Saturday, March 13, 2010

Changes: Forex expanded, terminology changed, security tightened

I've made some changes that you'll notice this coming week.

You'll see expanded coverage for Forex: 18 currency pairs. In the analysis posts, I'm tossing the terms "support" and "resistance", replacing them with variations on "reversal". I'm also changing how I count days remaining in the life of an option. And to avoid a growing problem with comment spam, I've tightened security so commenters will need to register.

Here are the details:


Forex

I'm expanding Forex coverage to the 18 most liquid pairs. I'll  do the scan after the Morningline is posted, and the analysis will be the same as that used for stocks: Parabolic SAR, then trend direction and the Average Directional Index to judge the strength of the trend.

Analyses will be posted as separates, except when one currency signals against several counter-currencies (such as the yen did on Friday). In that latter case, I'll do a single post.

The pairs are:
AUD/CADEUR/JPY
AUD/JPYEUR/USD
AUD/NZDGBP/CHF
AUD/USDGBP/JPY
CHF/JPYGBP/USD
EUR/AMDNZD/USD
EUR/CADUSD/CAD
EUR/CHFUSD/CHF
EUR/GBPUSD/JPY

Terminology

I'm finding the "support" and "resistance" terminology to be a bit imprecise and misleading.

For one thing, the meanings reverse depending upon whether you're dong a bull case or a bear case. In a bullish analysis, resistance is above the current price and support below. In a bearish analysis, resistance is below and support above. Not too terribly difficult, but also potentially a bit confusing.

Also, support and resistance suggest something solid: The floor supports my weight; the brick wall resists my forward progress.

Whereas what we're really talking about is price levels where reversals have occurred in the past, suggesting that the progress of prices up or down will at least pause at those levels because there are shares on the table bought at those prices and managed by people who are eager to get rid of them.

So, going forward, I'll use the terms "reversal", "reversal level", "reversal upward", "reversal downward" or some other variation ("reversal point", "reversal area"). And of course I'll keep the word "congestion" that I've always used  to denote a price range containing many reversal levels.

This terminology eliminates the shifting meanings and more accurately describes what such price levels are all about.

Days Remaining

Every option has an expiry, or expiration date. For equity and index options, it's the Saturday following the third Friday of the expiration month.

That date, actually, does the trader very little good. There's no way to trade on a Saturday, so what I really care about is the last day an option can be traded, the Friday.

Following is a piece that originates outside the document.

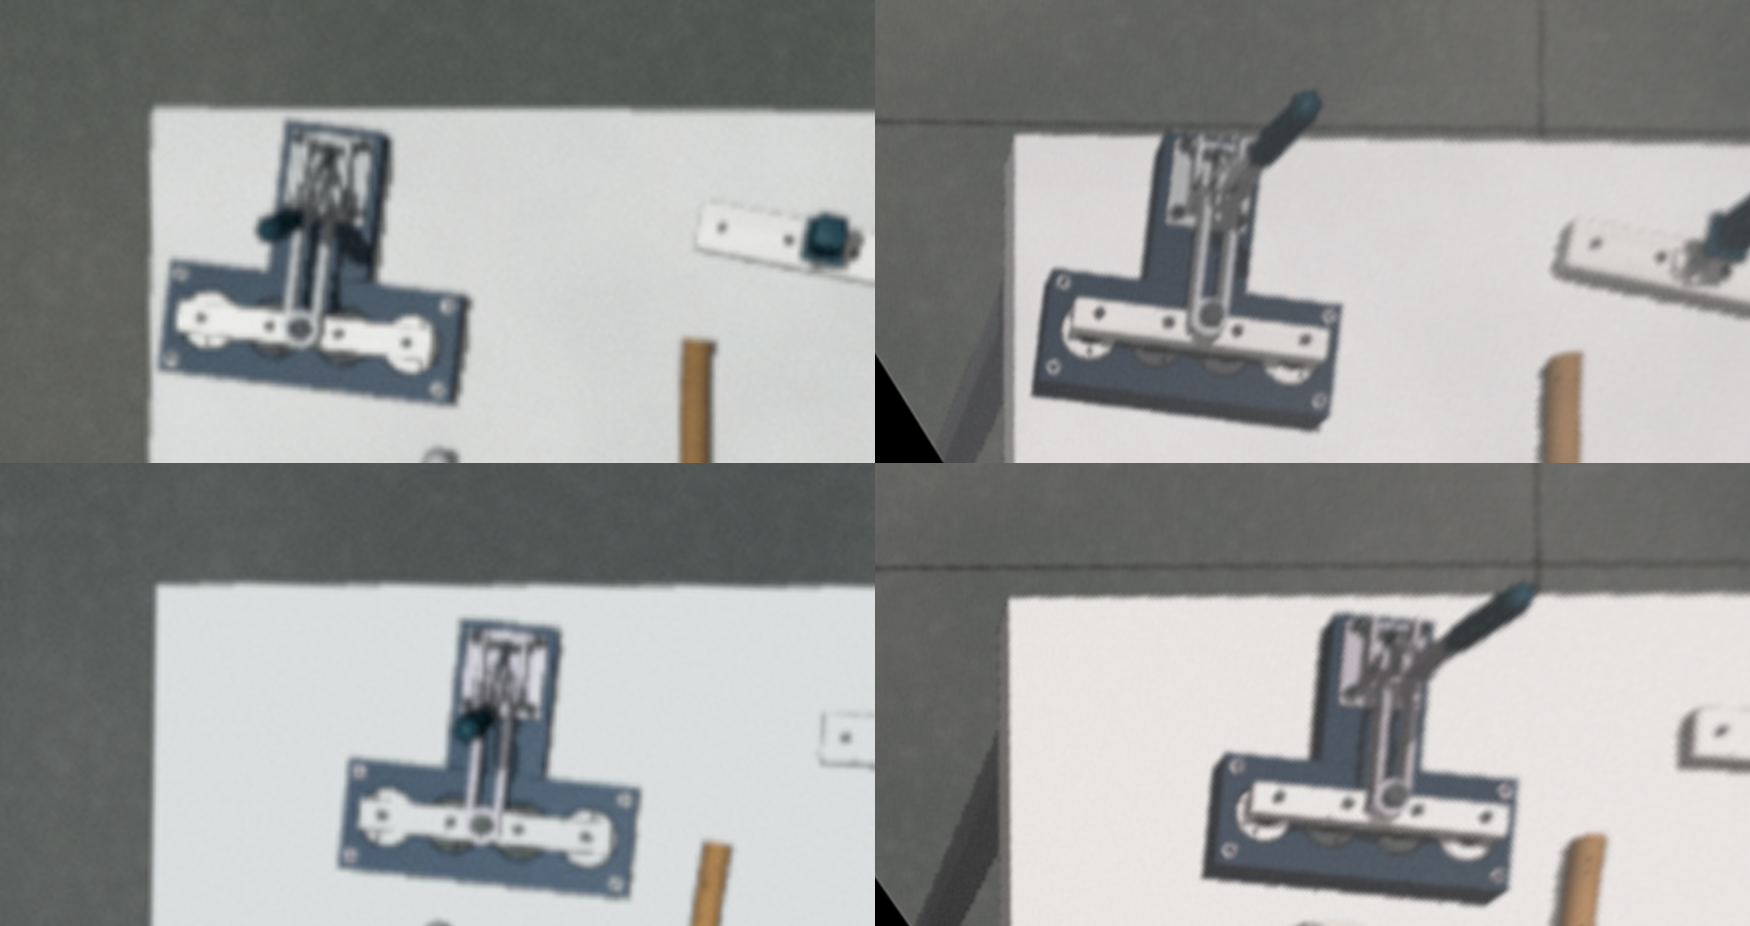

I have been, in a mathematically unsound way, counting days remaining before the last trading as days until expiry. It's just wrong. The true days until expiry is how many days before the Saturday, and that's important because there are that many trading days left.

So I'll be using "remaining trading days" or "trading days left" or some variation as my terminology. The actual count is one greater than under the old method. So on Monday, March 15, there will be 5 trading days left for the March options. Under the old terminology, I would have written "4 trading days until expiry".

(Another plus, I get to eliminate both a Britticism and a Latinate term. I mean, Americans don't really say "expiry" unless they drink their tea with one pinky extended. And "expiration" is Latin. Cicero would understand it. "Trade", "day", "left" all date back to Anglo-Saxon.)

Comments

Spam started showing up in the comments, so I've tightened the security a bit. You'll need to register with the Private Trader in order to post comments.